3.3. Ceramides and the intestinal inflammatory response.

The inflammation network in the intestine is complicated by the exceptional active tissue turnover rate and the heavy burden of commensal flora. A slight imbalance in the extent and intensity can turn inflammation, which helps repair damaged tissue and fight infection under physiologic conditions, into uncontrolled detrimental acute or chronic inflammation, increasing the risk of IBD. As mentioned above, ceramides are essential for maintaining an intact nonspecific barrier in intestinal mucosa to protect enterocytes against digestive enzymes, bile salts, acidic gastric juice, or bacteria insults. Nevertheless, ceramides are involved in IBD etiology by regulating the immune response in the intestinal epithelium and systemically. Numerous studies showed that ceramides are essential lipid mediators regulating inflammation in different organs [2; 47; 48; 49; 50]. In the small intestinal epithelial cells, ceramides were reported to increase NF-kB activity, a key molecule with pro-inflammatory properties, by reducing IkB-a and IkB-b protein levels [22; 23].

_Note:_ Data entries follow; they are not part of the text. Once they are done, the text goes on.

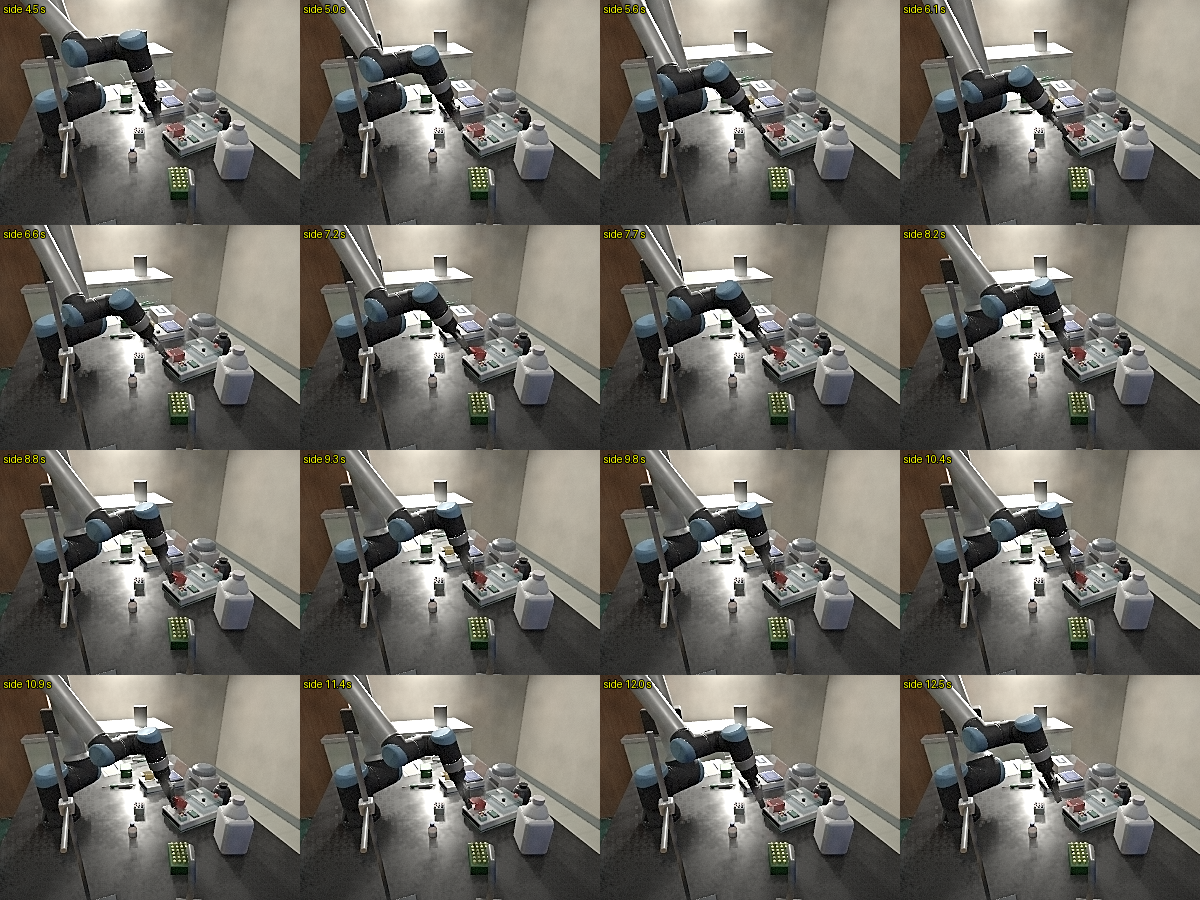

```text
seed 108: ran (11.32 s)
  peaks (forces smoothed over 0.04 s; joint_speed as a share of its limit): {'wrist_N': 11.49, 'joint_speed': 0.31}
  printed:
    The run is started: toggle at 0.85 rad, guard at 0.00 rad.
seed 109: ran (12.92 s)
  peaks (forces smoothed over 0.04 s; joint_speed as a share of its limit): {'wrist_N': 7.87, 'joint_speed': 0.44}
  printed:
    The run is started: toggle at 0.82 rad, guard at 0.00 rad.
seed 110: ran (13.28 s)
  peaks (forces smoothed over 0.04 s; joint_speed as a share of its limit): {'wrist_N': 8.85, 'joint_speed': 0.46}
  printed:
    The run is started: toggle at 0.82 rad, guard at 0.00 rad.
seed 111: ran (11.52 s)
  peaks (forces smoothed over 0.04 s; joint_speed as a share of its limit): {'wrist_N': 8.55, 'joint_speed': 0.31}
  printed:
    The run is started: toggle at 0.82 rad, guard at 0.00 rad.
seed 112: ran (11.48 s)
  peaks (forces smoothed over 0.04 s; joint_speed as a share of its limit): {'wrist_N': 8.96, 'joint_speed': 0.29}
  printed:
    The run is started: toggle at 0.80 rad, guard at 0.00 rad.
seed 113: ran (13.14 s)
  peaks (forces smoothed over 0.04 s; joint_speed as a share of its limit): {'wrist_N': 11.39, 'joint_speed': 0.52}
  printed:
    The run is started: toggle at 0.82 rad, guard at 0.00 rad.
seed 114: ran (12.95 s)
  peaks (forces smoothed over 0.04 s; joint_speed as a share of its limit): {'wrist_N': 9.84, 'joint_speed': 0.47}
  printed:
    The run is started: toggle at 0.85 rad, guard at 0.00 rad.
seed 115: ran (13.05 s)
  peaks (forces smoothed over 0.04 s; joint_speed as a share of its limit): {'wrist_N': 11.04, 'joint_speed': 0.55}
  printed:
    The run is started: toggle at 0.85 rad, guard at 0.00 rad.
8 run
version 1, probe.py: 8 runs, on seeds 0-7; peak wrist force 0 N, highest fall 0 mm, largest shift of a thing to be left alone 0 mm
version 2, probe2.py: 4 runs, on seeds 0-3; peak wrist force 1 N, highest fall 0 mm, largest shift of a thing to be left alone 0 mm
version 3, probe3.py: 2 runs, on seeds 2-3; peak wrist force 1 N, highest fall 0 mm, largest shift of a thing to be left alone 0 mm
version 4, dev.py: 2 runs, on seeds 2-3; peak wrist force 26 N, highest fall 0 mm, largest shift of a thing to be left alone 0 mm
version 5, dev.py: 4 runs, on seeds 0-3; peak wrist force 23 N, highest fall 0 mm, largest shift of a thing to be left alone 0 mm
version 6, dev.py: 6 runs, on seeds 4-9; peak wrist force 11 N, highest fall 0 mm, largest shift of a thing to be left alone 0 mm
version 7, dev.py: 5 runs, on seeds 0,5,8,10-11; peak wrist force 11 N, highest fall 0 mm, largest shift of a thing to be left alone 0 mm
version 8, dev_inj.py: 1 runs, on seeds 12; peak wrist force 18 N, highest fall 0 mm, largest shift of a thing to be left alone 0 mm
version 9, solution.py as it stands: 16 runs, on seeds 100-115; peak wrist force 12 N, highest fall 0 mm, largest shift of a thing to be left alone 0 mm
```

Besides increased barrier permeability, Grosch’s group also found activated immune response in the naïve Cers2 null mice, manifested by increased blood monocytes and higher IL-10 levels. DSS treatment worsened this phenotype and increased regulatory T cells (Tregs) and IL-17+ T-cells in the circulation and colon, which was not observed in CerS2 +/+ mice [42]. Deleting Cers6 increases the disease activity index in DSS-induced acute colitis. Instead of a change in intestinal barrier function, this group revealed that the pathologic change is associated with an increased S-1-P level and neutrophil infiltration in the colon tissue [45]. Thus, whether these effects are a direct result of decreased C16 ceramide or secondary to the increase of S-1-P requires further study.

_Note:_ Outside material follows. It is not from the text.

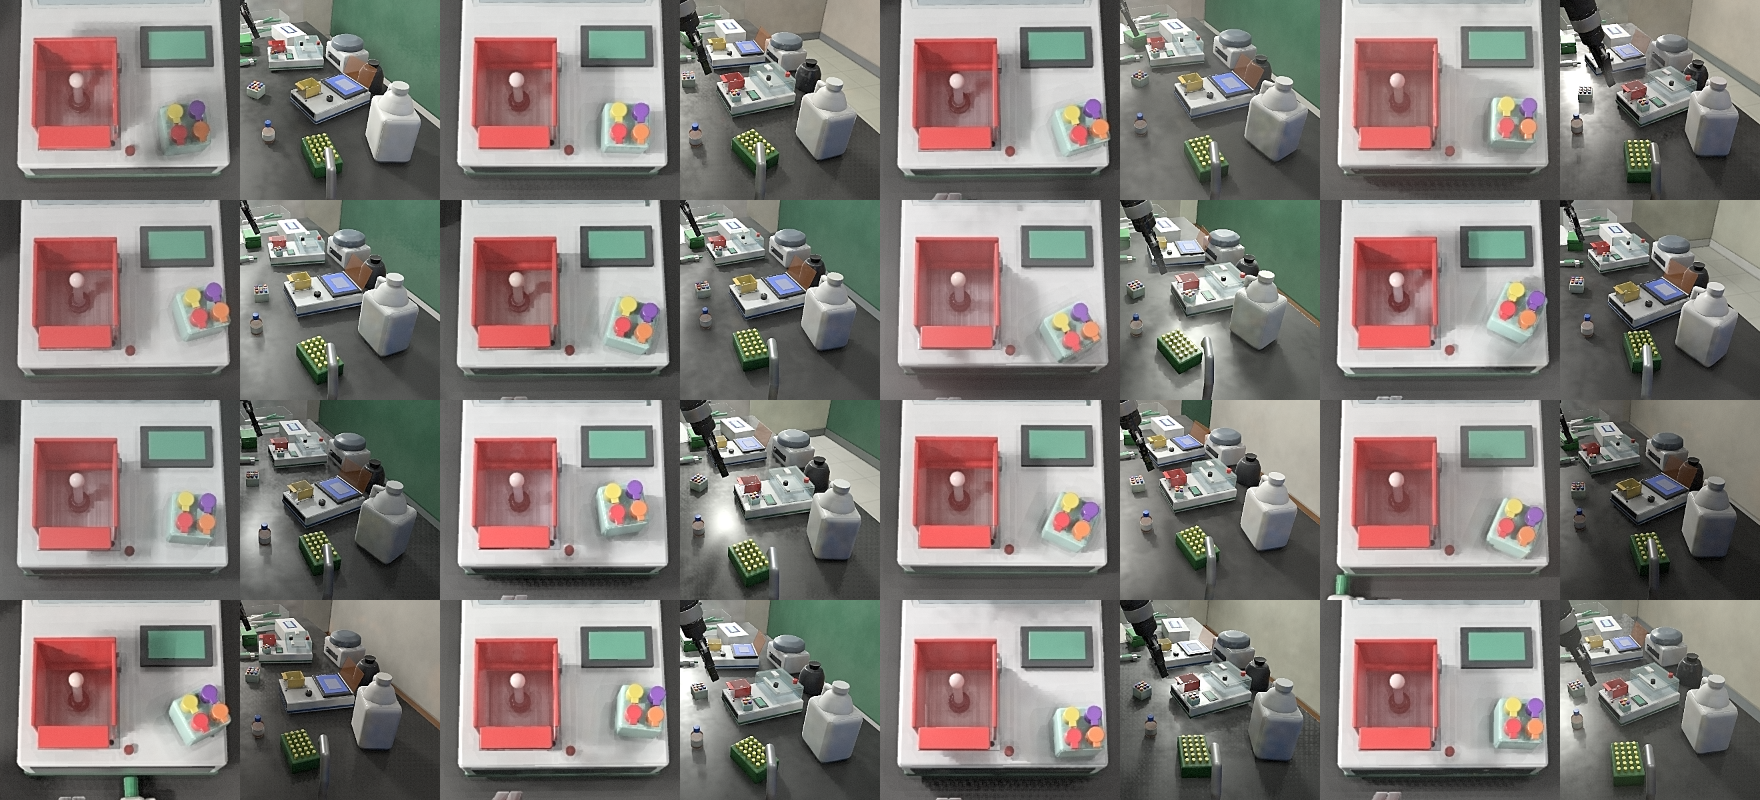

Interestingly, Matthew et al. did an adoptive transfer of wild type or Cers6 deficient splenocytes to the RAG1-deficient mice. Wild-type splenocyte transfer caused significant weight loss and colitis in the recipients, while transplant of Cers6 deficient splenocytes didn’t. These studies indicate that lowering ceramides upregulate inflammation in the intestinal epithelium but represses it in the splenocytes. Most of the small-molecule drugs developed for IBD target the S-1-P signaling pathway, noting that S-1-P is a critical systemic immunoregulator [51]. The findings of IEC or intestine autonomous effects of de novo synthesized ceramides emphasize that regulation of this pathway is crucial, given that none of the therapeutic strategies for IBD are satisfactorily reduced rates of remission and relapse.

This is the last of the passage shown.